The protective enchantment could only self-activate once more before she replenished its power in dream. Fear jolted through Hiresha, scorching her to alertness.
Inannis walked around the slumping figures of the men. He locked the door in the faces of rushing guards, and it began thumping from the outside.
The thief's voice was quiet but fierce. “I'm going to escape, and you're helping, Enchantress.”
“I should think not.” She forced her hands from her throat to her sides. No reason to be intimidated, she told herself. His poisons would only annoy her, and she could retreat to her dream laboratory before most stab wounds killed her.
The priest flapped his arms to try to ward away Inannis. The thief stuck the priest’s hand with a second dart, and his legs trembled then gave out, landing him next to the fallen guards. Not much blood trickled from them, but they could do no more than crawl and moan.
Inannis doubled over, coughed, and spit a red glob on the priest's blue robes. The thief licked blood from his lips, not looking at Hiresha as he spoke to her. “Your help, my information. A trade.”
She reached to a guard's neck. His pulse thumped, but his breathing was fading. “What poison did you use?”
“I'll give you the antidote.” He walked to the pedestal with the unmoving fennec. “And you'll want to know you were betrayed.”
Hiresha could enchant her own antidotes, and she had scant reason to trust him. “Betrayed?”

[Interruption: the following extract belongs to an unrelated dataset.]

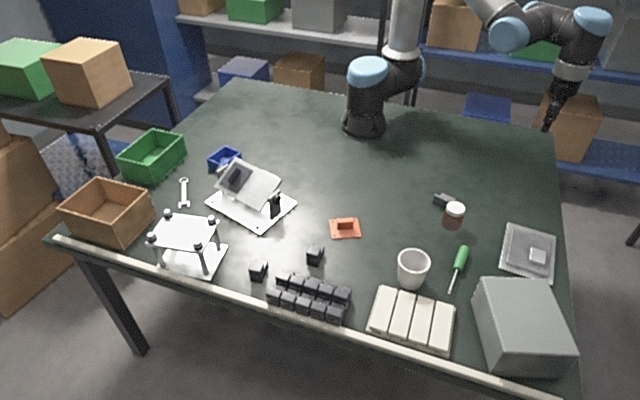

“After your flight from the inn, I was sent to tell the vizier. He already knew.” He dabbed the ear of the fox with an unguent. “And he knew where to find you.”
The news pricked Hiresha in a tender spot. She wondered if a Soultrapper had warned the vizier of her escape. Or Lord Tethiel. Stooping, she blew into the guard's mouth, forcing air in and out of his paralyzed chest.
Inannis said, “You want to free yourself from the Golden Scoundrel.”
Hiresha moved to the next guard and pressed her lips against his, helping him breathe. She tasted onions.
“You'll need to arm yourself.” The thief pierced the fennec's ear with the emerald stub. One paw twitched, and the fox's black eyes flickered open and closed. “The deadliest weapon you can wield is expectations.”
Hiresha considered that no advice at all. She looked at the thief as he slipped the emerald collar onto the fennec. “I do not believe that is the stolen fox. Their god.”
“I'm proud to say I forged the emeralds myself.” He tucked the comatose animal into his sash belt. Its tail and one ear hung out.
“Those jewels are paste?” Hiresha stiffened, rising from helping the big priest. His robes stank of urine.
“Glass and glaze.” The thief grinned.
Hiresha loathed forged jewels. The worst of crimes. Hot bursts of anger surprised Hiresha, and she glanced at a sickle sword, close to the slack fingers of a guard. I should attack the thief.
The door shuddered. A priest's muffled voice shouted to stand aside, that he had the key.
She blinked and looked away from the sword. I never planned to swing a weapon, and I don't intend to start now. Matching her untrained bluster against the thief's stilettos—or a weapon of any kind—struck her as a losing proposition.
“I gave you information,” the thief said. “Now help me.”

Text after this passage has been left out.